The great Roger Angell, as ever, already said it best, but this has not stopped his acolytes—among which I count myself, indulgently—from trying and failing to say it all again still. That feeling, that feeling, that buoyant and invaluable, slippery feeling of communal euphoria, intimate and shared, leaves one little choice. In lieu of further attempts today, and “baseball names” being a special interest of mine, I’ll leave you with this list of names that make me say, “Thank god that person is good at baseball!” Bubba Chandler (Pirates), Jac Caglianone (Royals), Adley Rutschman (Orioles), Masyn Winn (Cardinals), Janson Junk (Marlins), Kody Funderburk (Twins), Ty Adcock (Mets), Brennan Bernadino (Red Sox), Vinnie Pasquantino (Royals), JJ Bleday (Athletics), Jackson Merrill (Padres), Drew Smyly (Cubs), Rowdy Tellez (Mariners), Joey Loperfido (Blue Jays), Colt Keith (Tigers), A.J. Puk (Diamondbacks), Bo Naylor (Guardians), Freddie Freeman (Dodgers), Bryson Stott (Phillies), Hayden Birdsong (Giants), and the Spencers Strider and Schwellenbach (Braves). Happy baseball season!!!!!!!!!!!!!!!!!
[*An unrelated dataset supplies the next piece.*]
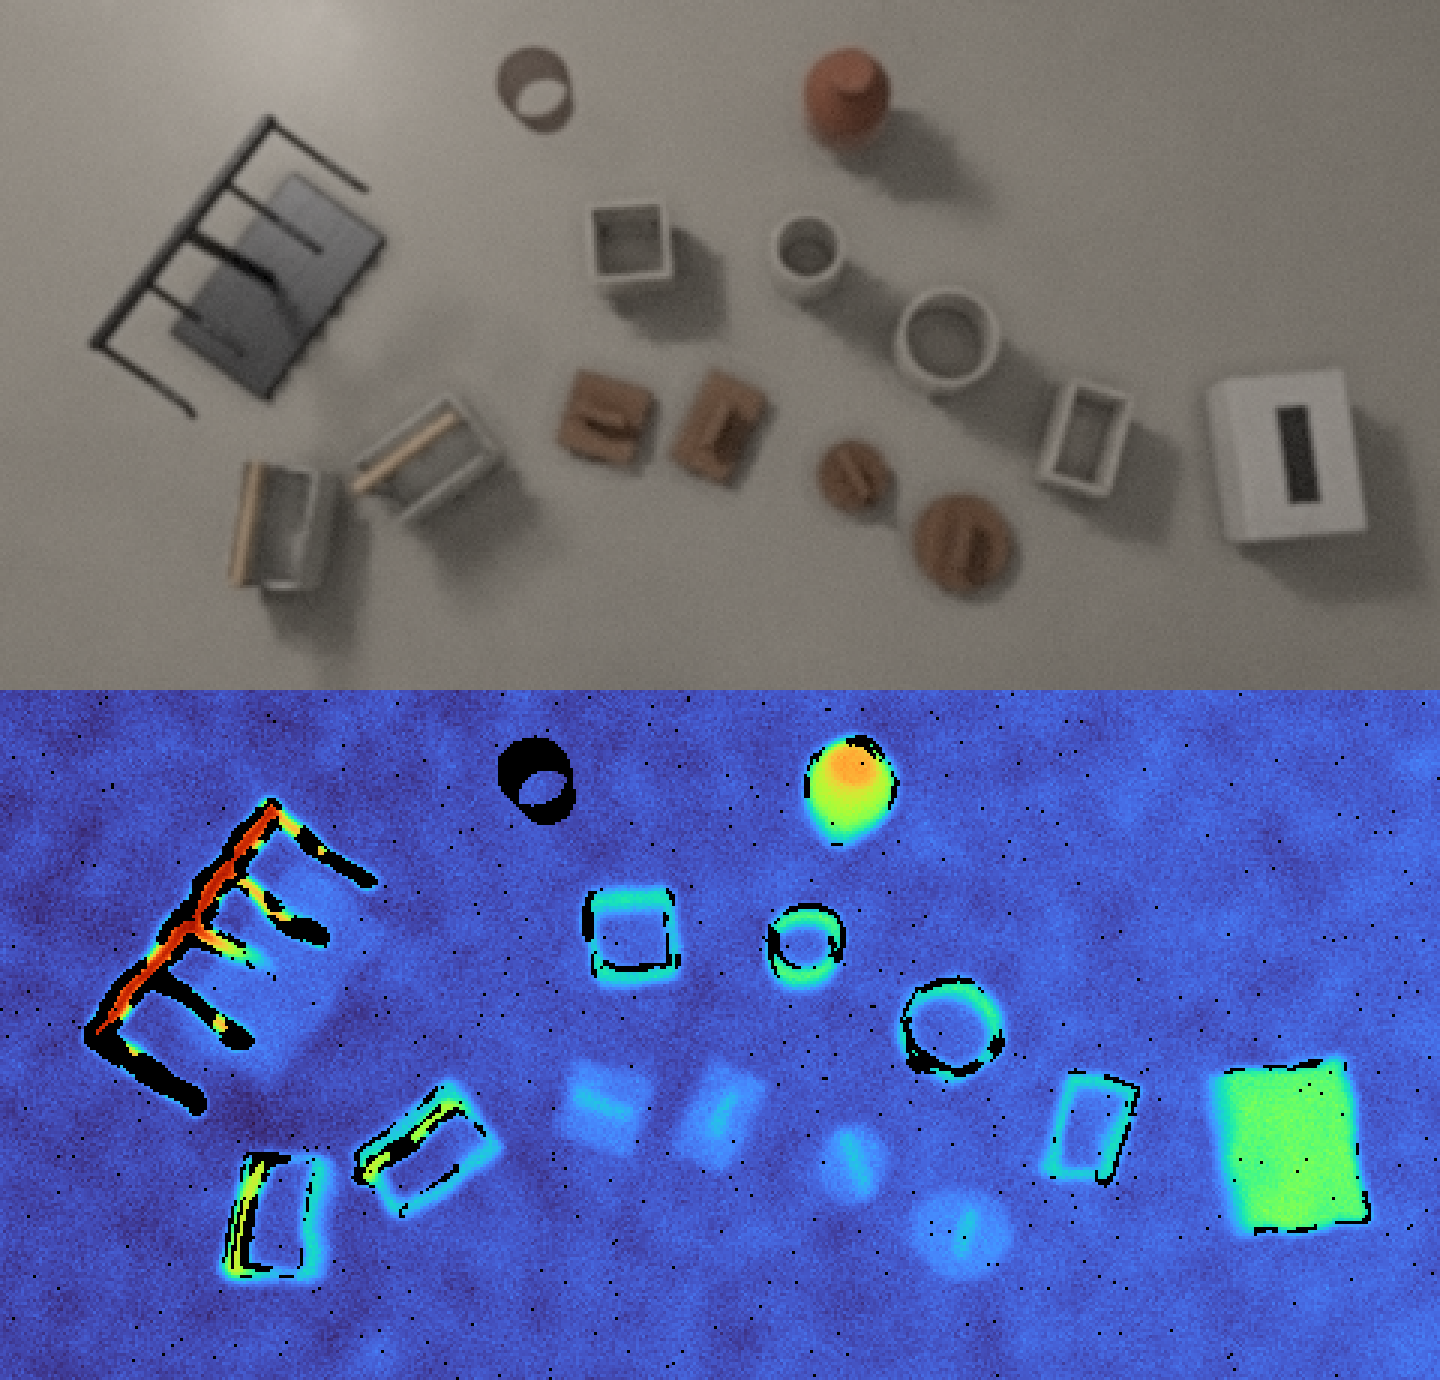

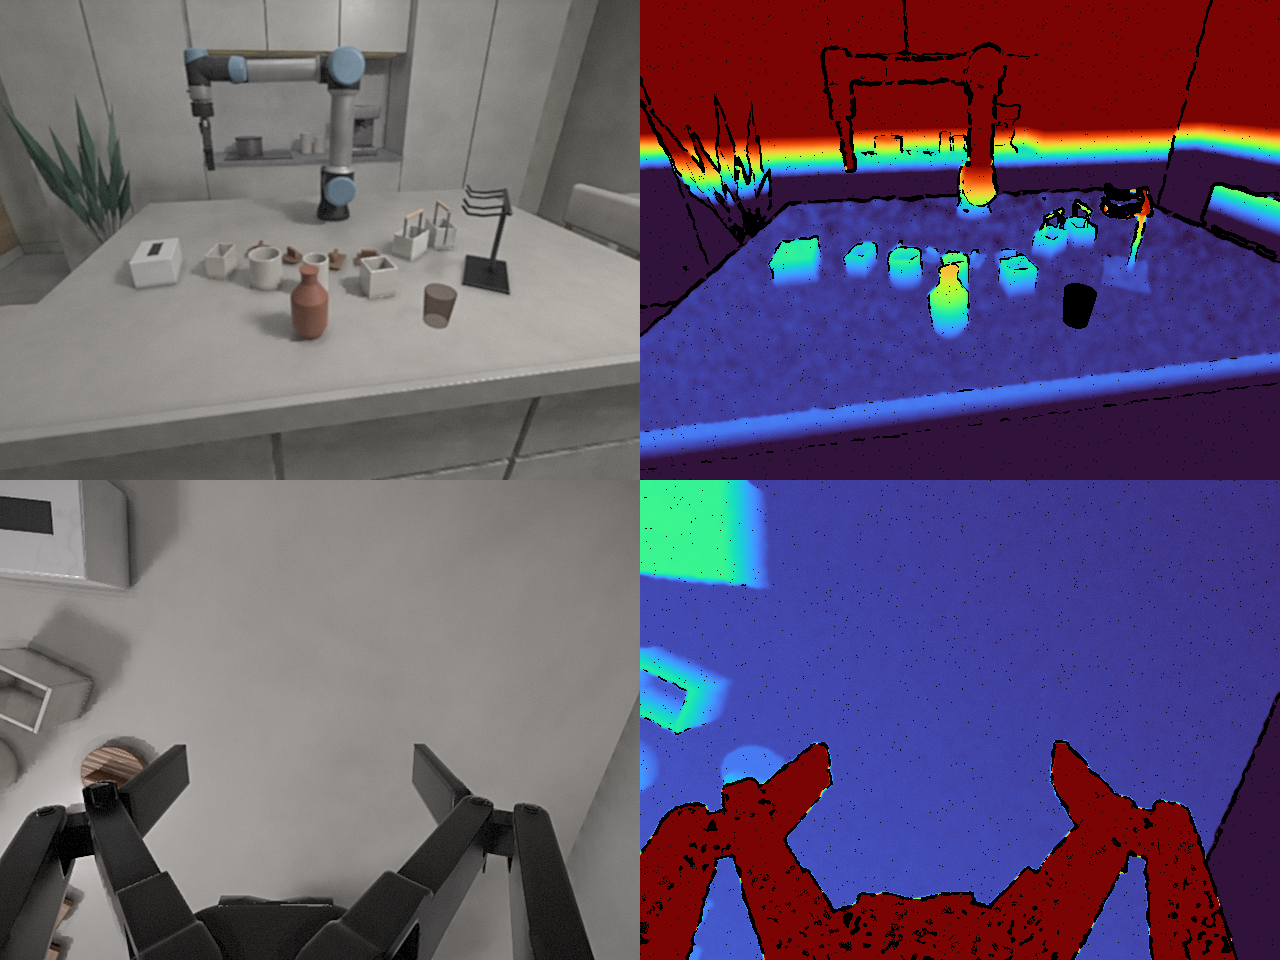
Baseball is it! As you described. I grew up in Poland playing football (Soccer). I came to America (the Bronx) in 1963 and my cousins took me immediately to see the Bronx Bombers playing The Twins. I remember that game like it was played last Sunday. It was watching All Stars, Mick vs Killer and learning the rules of the game.
Thanks for your emotional post. So many years ago, walking through the entrance to Connie Mack stadium with my blind grandfather to see my first mlb game, seeing the green expanse of the field and blue of the sky. Old? Yes. Polos? No. Still makes me cry.